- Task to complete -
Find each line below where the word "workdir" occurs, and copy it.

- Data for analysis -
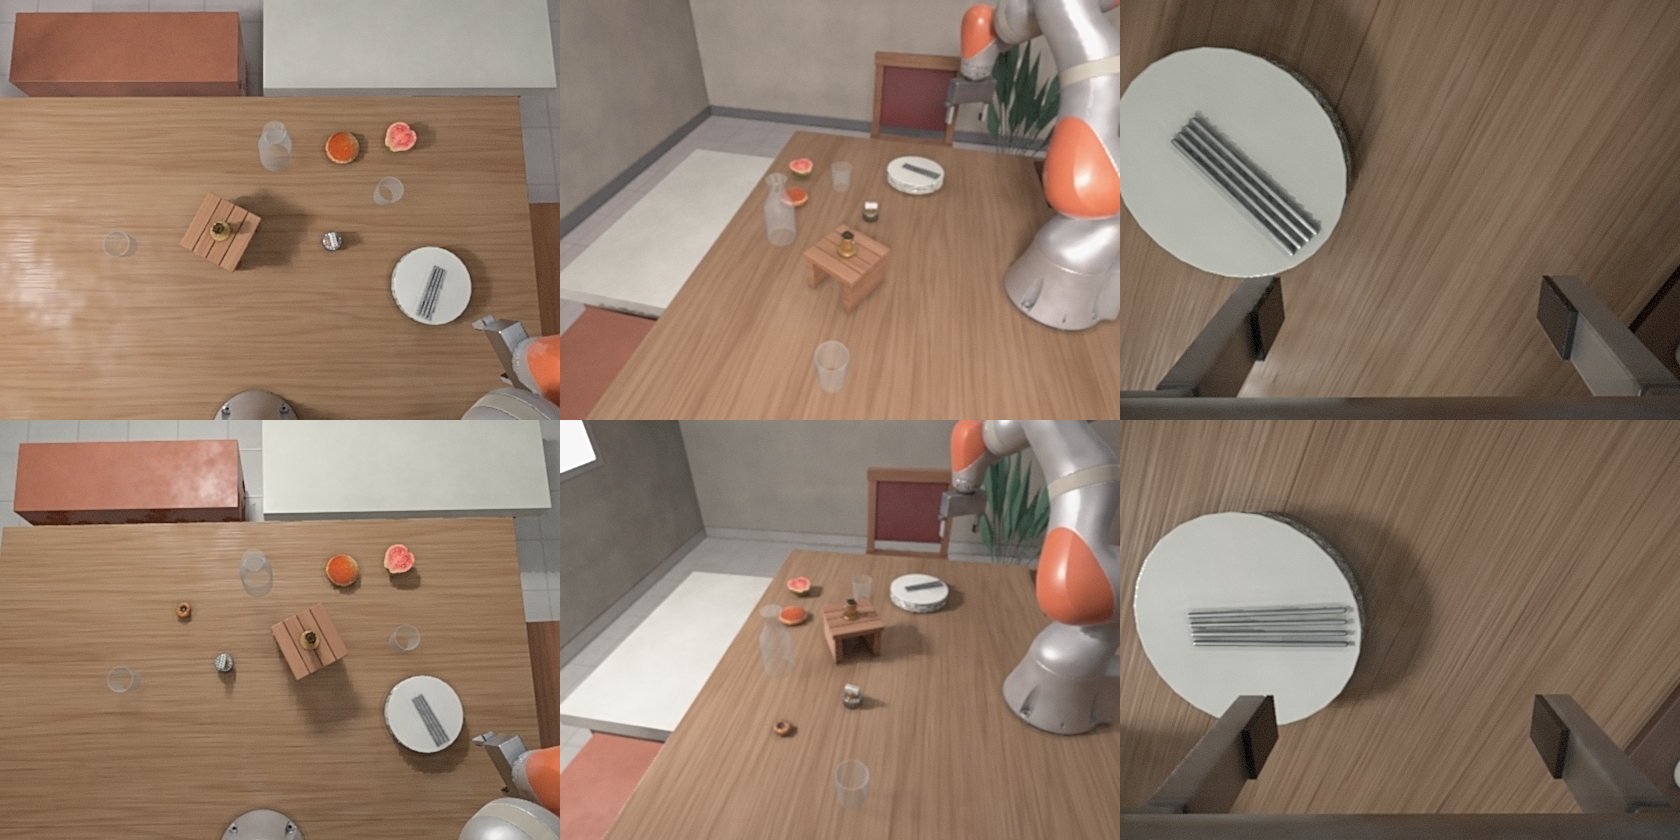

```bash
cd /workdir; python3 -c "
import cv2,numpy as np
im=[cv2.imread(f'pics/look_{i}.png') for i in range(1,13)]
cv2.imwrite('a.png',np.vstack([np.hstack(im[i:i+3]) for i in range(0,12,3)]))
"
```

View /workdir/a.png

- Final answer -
cd /workdir; python3 -c "
View /workdir/a.png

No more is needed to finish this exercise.